The second problem is a striking level of ambiguity and misunderstanding of TCT itself at various points. One would think that someone attempting to recover TCT would have a solid grasp of the core set of doctrines enshrined in TCT. But Carter does not evidence either a deep familiarity with the tradition or an understanding of some of the key doctrines. One example is his mistake regarding mercy and wrath as divine attributes categorized alongside love and justice, etc. (25, 75). This is not the way the classical tradition has spoken regarding these. Mercy and wrath are not properly attributes of God. They are what Turretin calls an egress or exercise of his attributes. This is the distinction between theology and economy (a distinction that Carter actually references elsewhere himself ). A brief survey of the Reformed tradition reveals a consistent understanding along Turretin’s lines. For example, Petrus van Mastricht argues that mercy is “nothing but grace toward the miserable”—it is a subset of grace which is a subset of goodness. Elsewhere he explains that wrath is “nothing but his avenging justice.” Herman Bavinck and William Shedd concur, viewing mercy as God’s goodness shown to those in misery. Wrath is part of God’s retributive justice. As Shedd explains, “in a sinless world, there would be no place for its exercise, and it would be comparatively an unimportant aspect of the general attribute of justice.” Therefore, mercy and wrath are not properly attributes but egress’s of God’s perfect goodness and justice.

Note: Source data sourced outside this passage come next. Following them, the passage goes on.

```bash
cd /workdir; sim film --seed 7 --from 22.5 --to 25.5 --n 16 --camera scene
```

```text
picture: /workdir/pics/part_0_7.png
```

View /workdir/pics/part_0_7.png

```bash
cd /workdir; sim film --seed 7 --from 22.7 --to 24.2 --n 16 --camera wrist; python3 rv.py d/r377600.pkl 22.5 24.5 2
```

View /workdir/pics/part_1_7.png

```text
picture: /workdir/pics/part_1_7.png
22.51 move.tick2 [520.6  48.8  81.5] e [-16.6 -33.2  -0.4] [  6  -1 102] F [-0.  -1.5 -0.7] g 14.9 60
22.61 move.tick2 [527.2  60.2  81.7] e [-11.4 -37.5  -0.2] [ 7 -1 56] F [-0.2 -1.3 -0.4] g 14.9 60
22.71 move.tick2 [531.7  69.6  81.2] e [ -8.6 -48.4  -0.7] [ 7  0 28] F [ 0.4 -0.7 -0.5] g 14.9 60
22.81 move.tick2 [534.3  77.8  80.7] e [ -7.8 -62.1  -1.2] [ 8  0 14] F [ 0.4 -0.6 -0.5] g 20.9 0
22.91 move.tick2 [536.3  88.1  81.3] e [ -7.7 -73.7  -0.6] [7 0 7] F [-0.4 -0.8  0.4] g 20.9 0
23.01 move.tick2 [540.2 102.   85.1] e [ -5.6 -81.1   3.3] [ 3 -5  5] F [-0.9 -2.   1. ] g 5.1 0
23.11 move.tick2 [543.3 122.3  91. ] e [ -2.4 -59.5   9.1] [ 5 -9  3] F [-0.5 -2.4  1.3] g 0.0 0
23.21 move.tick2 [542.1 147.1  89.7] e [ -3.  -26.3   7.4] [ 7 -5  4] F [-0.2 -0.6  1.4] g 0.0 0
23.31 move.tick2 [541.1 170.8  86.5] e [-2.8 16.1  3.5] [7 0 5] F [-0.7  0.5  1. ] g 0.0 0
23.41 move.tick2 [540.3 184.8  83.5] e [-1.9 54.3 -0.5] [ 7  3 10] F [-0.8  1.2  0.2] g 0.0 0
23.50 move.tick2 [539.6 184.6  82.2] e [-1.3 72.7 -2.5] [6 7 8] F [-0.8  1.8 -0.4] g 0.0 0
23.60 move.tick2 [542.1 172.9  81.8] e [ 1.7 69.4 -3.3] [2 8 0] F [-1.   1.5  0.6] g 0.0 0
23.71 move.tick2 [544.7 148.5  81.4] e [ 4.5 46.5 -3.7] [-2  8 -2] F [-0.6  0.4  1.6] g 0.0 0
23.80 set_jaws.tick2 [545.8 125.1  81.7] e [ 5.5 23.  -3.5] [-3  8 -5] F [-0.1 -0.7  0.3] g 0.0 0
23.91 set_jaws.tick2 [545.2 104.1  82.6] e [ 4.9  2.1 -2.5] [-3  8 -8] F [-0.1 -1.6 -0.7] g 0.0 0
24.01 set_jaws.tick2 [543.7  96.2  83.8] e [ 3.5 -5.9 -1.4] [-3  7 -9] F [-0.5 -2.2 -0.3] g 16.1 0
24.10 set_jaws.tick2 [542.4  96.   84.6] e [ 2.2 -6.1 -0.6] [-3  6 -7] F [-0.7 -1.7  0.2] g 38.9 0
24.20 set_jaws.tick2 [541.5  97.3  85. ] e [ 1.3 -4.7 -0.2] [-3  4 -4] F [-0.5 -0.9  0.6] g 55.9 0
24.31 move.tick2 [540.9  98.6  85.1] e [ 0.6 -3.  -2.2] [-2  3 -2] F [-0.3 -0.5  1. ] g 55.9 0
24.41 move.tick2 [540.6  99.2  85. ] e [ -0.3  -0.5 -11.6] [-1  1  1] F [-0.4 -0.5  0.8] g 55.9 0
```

Another example relates to immutability and impassibility. Carter defines immutability as God “not either receiving or losing life as all creatures are doing” (65). But such a definition is shockingly thin compared to the classical tradition. In fact, such a definition is so thin that it would likely allow most RT’s to affirm it. Elsewhere Carter notes that “the doctrines of immutability and impassibility say that God does not change in his essence” (25). But again, this displays ignorance of the tradition. Immutability is much more than changelessness in essence—it is an impossibility of change in both nature and will. It is a doctrine wherein God neither undergoes affective change nor feels the actions of creatures. Lest one think this is either out of step with the tradition or a minor point, consider the voluminous support for such a definition. Turretin, van Mastricht, Bavinck, Shedd, and Muller all provide this robust understanding of immutability. And impassibility is more than not receiving or losing life but an inability to be acted upon altogether. Carter’s definitions leave me scratching my head as to where he is retrieving TCT from. To be fair, I imagine Carter would affirm these definitions if presented to him—however his writing doesn’t evidence a deep understanding of them. For a book with the title Contemplating God with the Great Tradition, I think it would have benefited from more time immersed in the Great Tradition to remedy some of these sorts of errors.
A third problem relates to the overall level of argumentation in the book. Carter frequently misunderstands how logical deductions work. Take three examples: First, Carter explains that “when relational theism affirms two-way relations of causality and change between God and creatures, it eliminates the uniqueness of God and brings him down to the level of a creature” (19-20). But this statement isn’t a logical inference—it is an assertion. Assertions must be proven by argumentation. Carter doesn’t provide this. Maybe it is true that two-way relations eliminate God’s uniqueness. But nowhere is it clear why it does so. Nowhere are we sure what these “relations” metaphysically amount to either. Maybe they are innocuous. If Carter was familiar with the metaphysical debates over the status of relations—either in scholastic or modern thinking—he would know this would require further clarification. But we aren’t given the details. The argument isn’t explained—it is merely asserted. Take a second example where Carter attempts to prove that God is pure act:
If there is a First Cause, that First Cause must be pure actuality in order to be uncaused. Therefore, God must be pure act. This metaphysical proof is not a matter of probability; nor is it a matter of arguing that the universe must have had a cause to get it started. It is a logical deduction that is certain, not merely probable (60).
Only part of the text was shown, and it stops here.